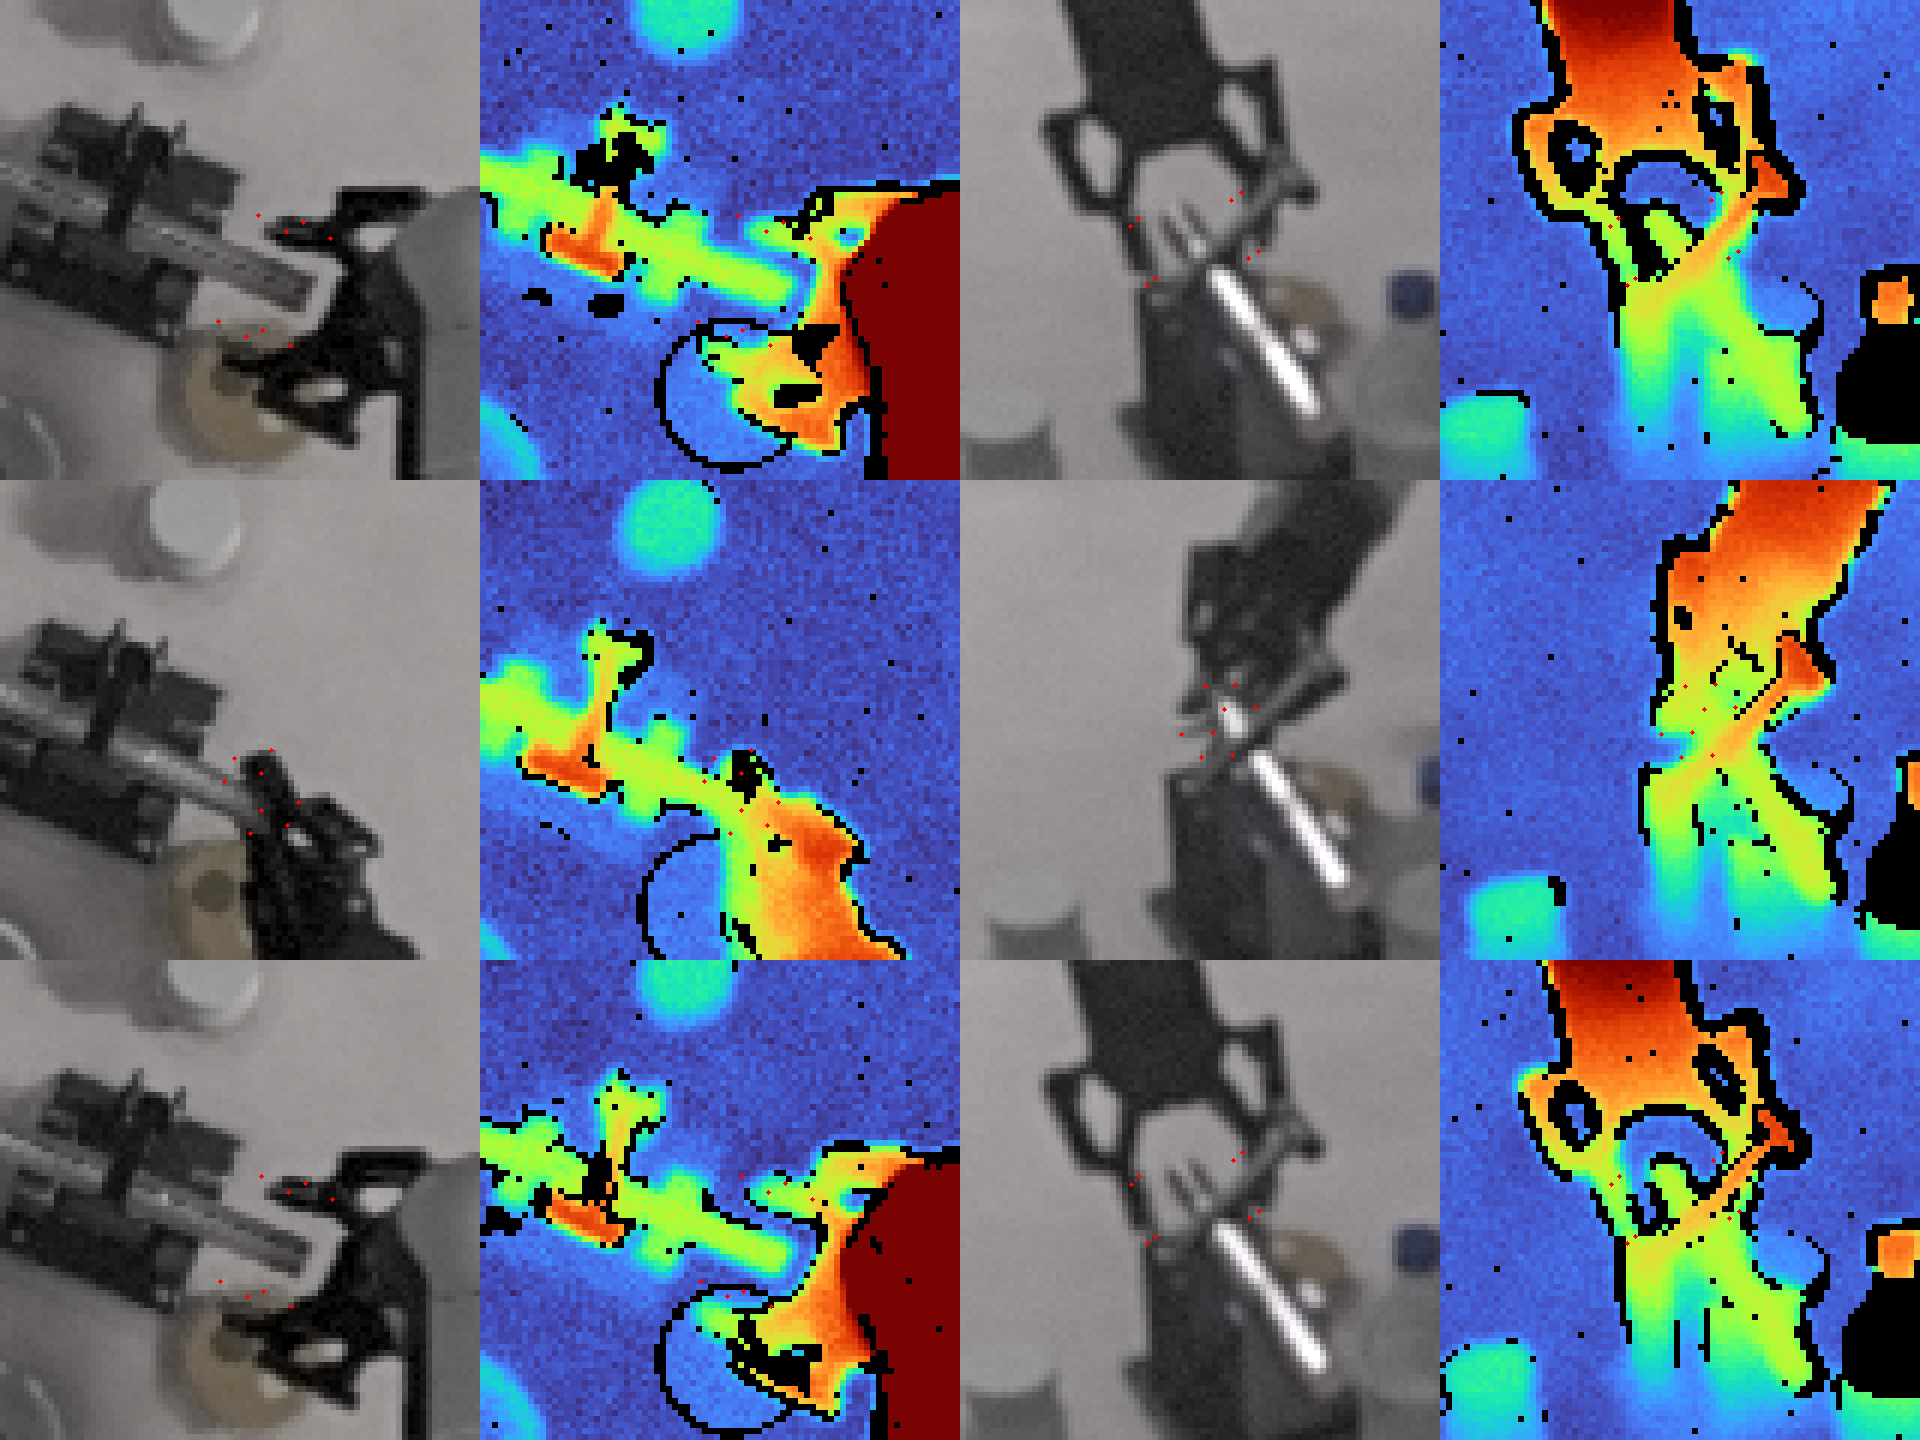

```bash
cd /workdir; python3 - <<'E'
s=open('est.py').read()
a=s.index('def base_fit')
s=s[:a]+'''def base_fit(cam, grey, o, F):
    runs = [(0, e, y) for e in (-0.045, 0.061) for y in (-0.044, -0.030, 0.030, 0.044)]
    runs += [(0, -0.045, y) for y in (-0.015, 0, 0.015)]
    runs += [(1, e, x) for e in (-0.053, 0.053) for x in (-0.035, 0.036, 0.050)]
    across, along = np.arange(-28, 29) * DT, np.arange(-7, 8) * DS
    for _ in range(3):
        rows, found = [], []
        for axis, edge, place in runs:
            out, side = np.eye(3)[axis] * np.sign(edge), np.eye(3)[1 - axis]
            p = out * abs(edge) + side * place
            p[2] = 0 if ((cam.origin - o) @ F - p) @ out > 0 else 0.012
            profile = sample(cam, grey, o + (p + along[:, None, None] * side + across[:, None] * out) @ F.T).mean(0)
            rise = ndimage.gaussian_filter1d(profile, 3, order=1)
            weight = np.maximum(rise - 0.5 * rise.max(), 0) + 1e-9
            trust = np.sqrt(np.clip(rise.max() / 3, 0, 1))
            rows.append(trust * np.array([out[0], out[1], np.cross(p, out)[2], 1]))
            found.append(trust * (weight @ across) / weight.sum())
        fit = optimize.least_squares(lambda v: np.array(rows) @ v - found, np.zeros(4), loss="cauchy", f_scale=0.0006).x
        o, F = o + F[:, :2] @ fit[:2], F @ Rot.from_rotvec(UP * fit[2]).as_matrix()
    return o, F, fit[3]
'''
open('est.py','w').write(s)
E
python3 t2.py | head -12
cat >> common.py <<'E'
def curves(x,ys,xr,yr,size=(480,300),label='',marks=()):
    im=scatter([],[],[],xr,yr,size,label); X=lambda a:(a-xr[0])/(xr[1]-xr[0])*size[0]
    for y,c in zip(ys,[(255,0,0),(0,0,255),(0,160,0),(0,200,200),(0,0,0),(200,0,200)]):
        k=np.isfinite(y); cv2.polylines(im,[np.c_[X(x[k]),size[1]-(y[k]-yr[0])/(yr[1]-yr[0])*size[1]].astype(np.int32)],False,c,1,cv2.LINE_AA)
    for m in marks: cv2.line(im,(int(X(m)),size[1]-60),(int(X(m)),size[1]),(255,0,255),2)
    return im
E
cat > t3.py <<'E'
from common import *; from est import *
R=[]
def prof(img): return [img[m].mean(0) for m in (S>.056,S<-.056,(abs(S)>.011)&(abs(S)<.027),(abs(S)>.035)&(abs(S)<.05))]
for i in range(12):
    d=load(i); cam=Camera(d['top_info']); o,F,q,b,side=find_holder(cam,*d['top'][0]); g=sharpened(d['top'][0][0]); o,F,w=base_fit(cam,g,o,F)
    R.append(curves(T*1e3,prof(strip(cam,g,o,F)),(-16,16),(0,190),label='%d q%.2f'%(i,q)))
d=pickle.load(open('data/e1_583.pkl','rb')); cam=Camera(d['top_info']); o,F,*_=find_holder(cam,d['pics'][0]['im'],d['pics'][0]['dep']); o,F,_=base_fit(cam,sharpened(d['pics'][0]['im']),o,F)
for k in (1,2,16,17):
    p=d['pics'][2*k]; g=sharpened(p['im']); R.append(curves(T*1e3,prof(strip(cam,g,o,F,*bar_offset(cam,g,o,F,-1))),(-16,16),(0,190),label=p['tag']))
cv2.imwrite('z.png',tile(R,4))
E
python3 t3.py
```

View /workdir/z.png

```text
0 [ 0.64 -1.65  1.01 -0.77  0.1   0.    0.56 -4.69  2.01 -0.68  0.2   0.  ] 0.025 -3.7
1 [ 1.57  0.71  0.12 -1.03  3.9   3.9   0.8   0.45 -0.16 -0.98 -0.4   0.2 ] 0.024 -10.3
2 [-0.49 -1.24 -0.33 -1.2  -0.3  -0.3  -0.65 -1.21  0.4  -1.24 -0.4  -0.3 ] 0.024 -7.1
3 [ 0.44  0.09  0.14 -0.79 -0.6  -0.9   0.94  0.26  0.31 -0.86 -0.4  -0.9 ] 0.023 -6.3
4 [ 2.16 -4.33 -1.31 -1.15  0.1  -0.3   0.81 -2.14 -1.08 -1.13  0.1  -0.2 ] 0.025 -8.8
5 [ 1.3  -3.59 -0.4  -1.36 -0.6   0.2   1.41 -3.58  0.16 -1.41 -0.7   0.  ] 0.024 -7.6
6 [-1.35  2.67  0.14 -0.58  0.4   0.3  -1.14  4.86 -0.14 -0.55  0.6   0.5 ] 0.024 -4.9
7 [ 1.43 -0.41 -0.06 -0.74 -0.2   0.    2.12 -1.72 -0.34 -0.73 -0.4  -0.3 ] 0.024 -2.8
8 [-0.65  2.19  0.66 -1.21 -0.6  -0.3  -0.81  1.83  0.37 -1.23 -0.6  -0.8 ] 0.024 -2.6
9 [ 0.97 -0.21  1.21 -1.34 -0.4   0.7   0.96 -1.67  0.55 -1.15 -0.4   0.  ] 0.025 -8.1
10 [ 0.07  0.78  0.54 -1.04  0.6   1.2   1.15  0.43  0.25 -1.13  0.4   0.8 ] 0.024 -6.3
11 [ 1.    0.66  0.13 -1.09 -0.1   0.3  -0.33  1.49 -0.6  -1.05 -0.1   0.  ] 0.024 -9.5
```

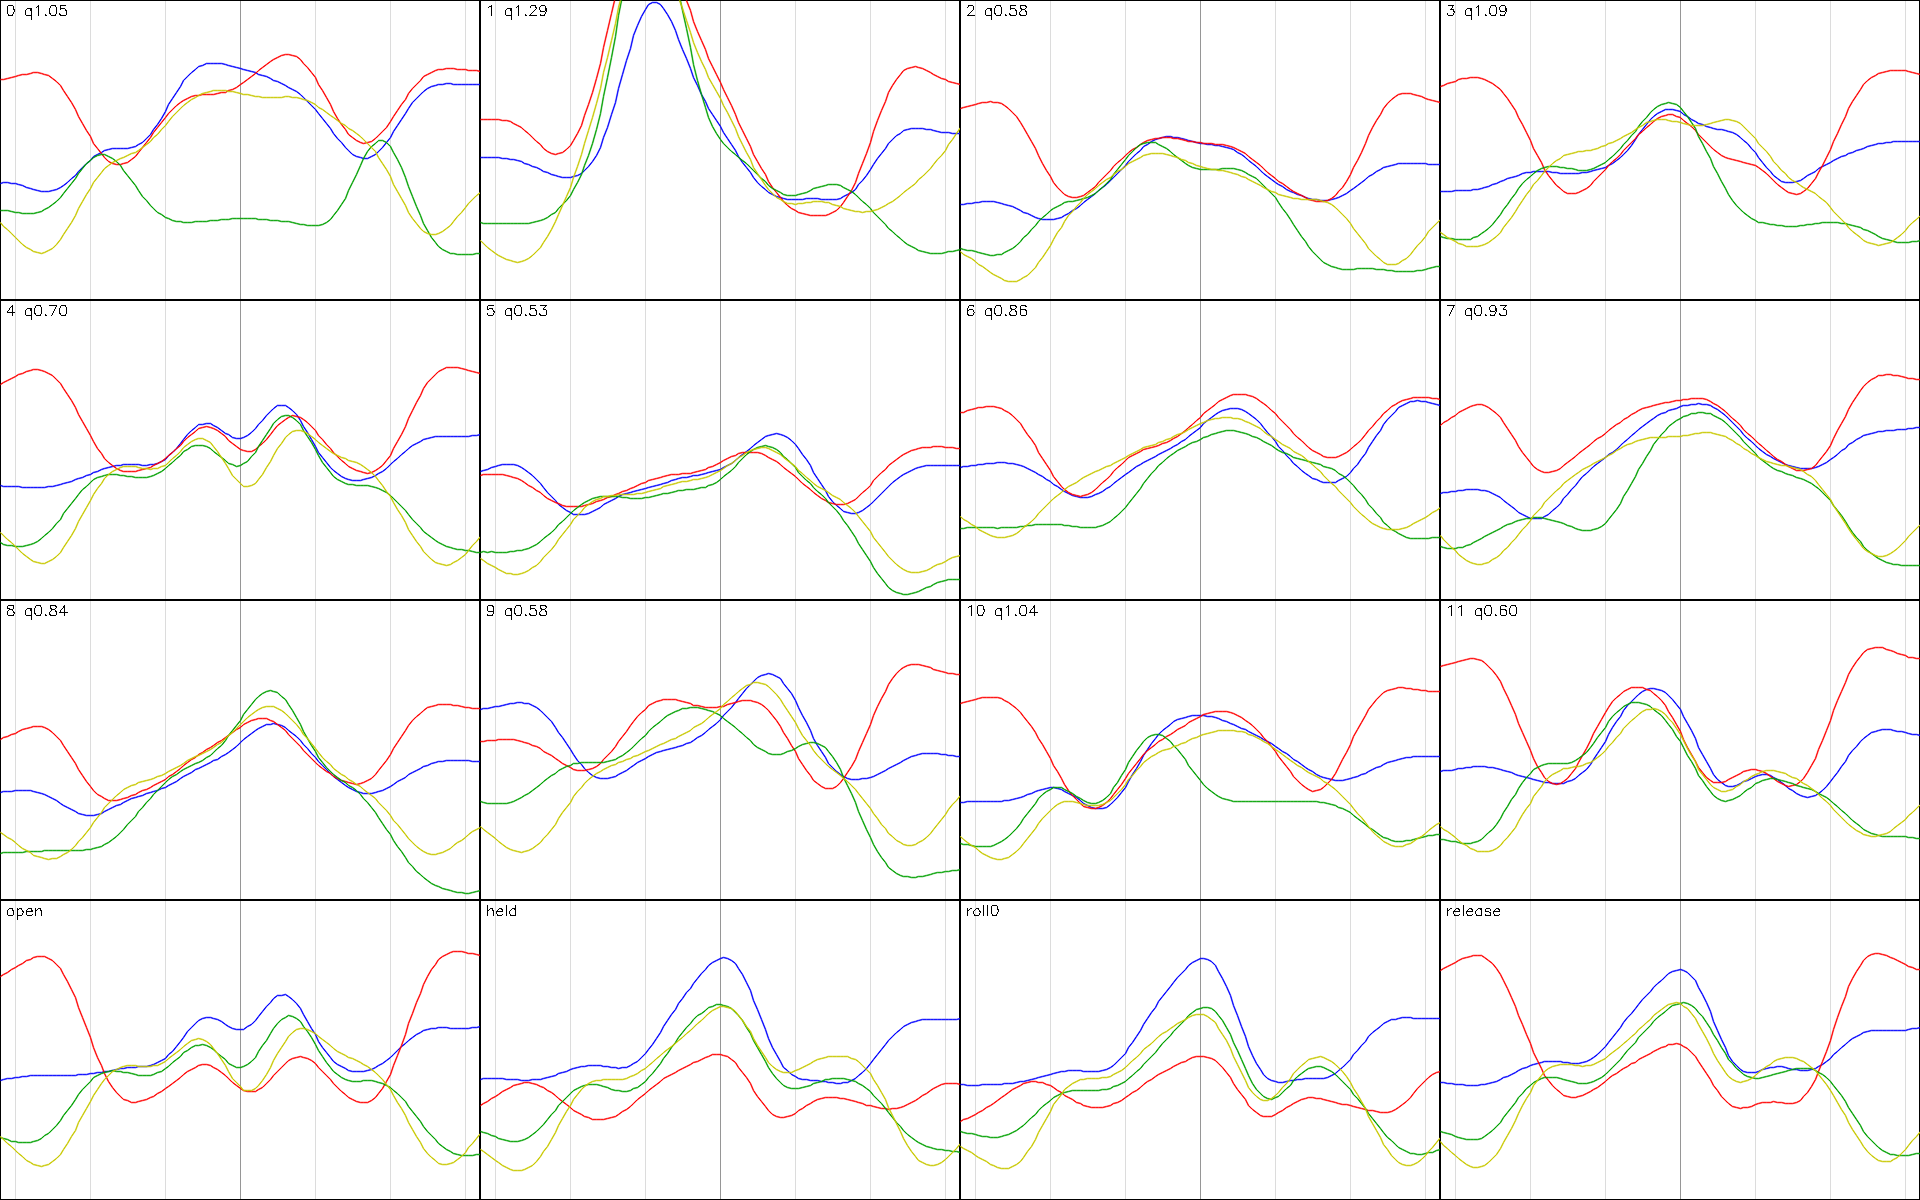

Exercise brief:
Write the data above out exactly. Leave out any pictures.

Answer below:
```bash
cd /workdir; python3 - <<'E'
s=open('est.py').read()
a=s.index('def base_fit')
s=s[:a]+'''def base_fit(cam, grey, o, F):
    runs = [(0, e, y) for e in (-0.045, 0.061) for y in (-0.044, -0.030, 0.030, 0.044)]
    runs += [(0, -0.045, y) for y in (-0.015, 0, 0.015)]
    runs += [(1, e, x) for e in (-0.053, 0.053) for x in (-0.035, 0.036, 0.050)]
    across, along = np.arange(-28, 29) * DT, np.arange(-7, 8) * DS
    for _ in range(3):
        rows, found = [], []
        for axis, edge, place in runs:
            out, side = np.eye(3)[axis] * np.sign(edge), np.eye(3)[1 - axis]
            p = out * abs(edge) + side * place
            p[2] = 0 if ((cam.origin - o) @ F - p) @ out > 0 else 0.012
            profile = sample(cam, grey, o + (p + along[:, None, None] * side + across[:, None] * out) @ F.T).mean(0)
            rise = ndimage.gaussian_filter1d(profile, 3, order=1)
            weight = np.maximum(rise - 0.5 * rise.max(), 0) + 1e-9
            trust = np.sqrt(np.clip(rise.max() / 3, 0, 1))
            rows.append(trust * np.array([out[0], out[1], np.cross(p, out)[2], 1]))
            found.append(trust * (weight @ across) / weight.sum())
        fit = optimize.least_squares(lambda v: np.array(rows) @ v - found, np.zeros(4), loss="cauchy", f_scale=0.0006).x
        o, F = o + F[:, :2] @ fit[:2], F @ Rot.from_rotvec(UP * fit[2]).as_matrix()
    return o, F, fit[3]
'''
open('est.py','w').write(s)
E
python3 t2.py | head -12
cat >> common.py <<'E'
def curves(x,ys,xr,yr,size=(480,300),label='',marks=()):
    im=scatter([],[],[],xr,yr,size,label); X=lambda a:(a-xr[0])/(xr[1]-xr[0])*size[0]
    for y,c in zip(ys,[(255,0,0),(0,0,255),(0,160,0),(0,200,200),(0,0,0),(200,0,200)]):
        k=np.isfinite(y); cv2.polylines(im,[np.c_[X(x[k]),size[1]-(y[k]-yr[0])/(yr[1]-yr[0])*size[1]].astype(np.int32)],False,c,1,cv2.LINE_AA)
    for m in marks: cv2.line(im,(int(X(m)),size[1]-60),(int(X(m)),size[1]),(255,0,255),2)
    return im
E
cat > t3.py <<'E'
from common import *; from est import *
R=[]
def prof(img): return [img[m].mean(0) for m in (S>.056,S<-.056,(abs(S)>.011)&(abs(S)<.027),(abs(S)>.035)&(abs(S)<.05))]
for i in range(12):
    d=load(i); cam=Camera(d['top_info']); o,F,q,b,side=find_holder(cam,*d['top'][0]); g=sharpened(d['top'][0][0]); o,F,w=base_fit(cam,g,o,F)
    R.append(curves(T*1e3,prof(strip(cam,g,o,F)),(-16,16),(0,190),label='%d q%.2f'%(i,q)))
d=pickle.load(open('data/e1_583.pkl','rb')); cam=Camera(d['top_info']); o,F,*_=find_holder(cam,d['pics'][0]['im'],d['pics'][0]['dep']); o,F,_=base_fit(cam,sharpened(d['pics'][0]['im']),o,F)
for k in (1,2,16,17):
    p=d['pics'][2*k]; g=sharpened(p['im']); R.append(curves(T*1e3,prof(strip(cam,g,o,F,*bar_offset(cam,g,o,F,-1))),(-16,16),(0,190),label=p['tag']))
cv2.imwrite('z.png',tile(R,4))
E
python3 t3.py
```

View /workdir/z.png

```text
0 [ 0.64 -1.65  1.01 -0.77  0.1   0.    0.56 -4.69  2.01 -0.68  0.2   0.  ] 0.025 -3.7
1 [ 1.57  0.71  0.12 -1.03  3.9   3.9   0.8   0.45 -0.16 -0.98 -0.4   0.2 ] 0.024 -10.3
2 [-0.49 -1.24 -0.33 -1.2  -0.3  -0.3  -0.65 -1.21  0.4  -1.24 -0.4  -0.3 ] 0.024 -7.1
3 [ 0.44  0.09  0.14 -0.79 -0.6  -0.9   0.94  0.26  0.31 -0.86 -0.4  -0.9 ] 0.023 -6.3
4 [ 2.16 -4.33 -1.31 -1.15  0.1  -0.3   0.81 -2.14 -1.08 -1.13  0.1  -0.2 ] 0.025 -8.8
5 [ 1.3  -3.59 -0.4  -1.36 -0.6   0.2   1.41 -3.58  0.16 -1.41 -0.7   0.  ] 0.024 -7.6
6 [-1.35  2.67  0.14 -0.58  0.4   0.3  -1.14  4.86 -0.14 -0.55  0.6   0.5 ] 0.024 -4.9
7 [ 1.43 -0.41 -0.06 -0.74 -0.2   0.    2.12 -1.72 -0.34 -0.73 -0.4  -0.3 ] 0.024 -2.8
8 [-0.65  2.19  0.66 -1.21 -0.6  -0.3  -0.81  1.83  0.37 -1.23 -0.6  -0.8 ] 0.024 -2.6
9 [ 0.97 -0.21  1.21 -1.34 -0.4   0.7   0.96 -1.67  0.55 -1.15 -0.4   0.  ] 0.025 -8.1
10 [ 0.07  0.78  0.54 -1.04  0.6   1.2   1.15  0.43  0.25 -1.13  0.4   0.8 ] 0.024 -6.3
11 [ 1.    0.66  0.13 -1.09 -0.1   0.3  -0.33  1.49 -0.6  -1.05 -0.1   0.  ] 0.024 -9.5
```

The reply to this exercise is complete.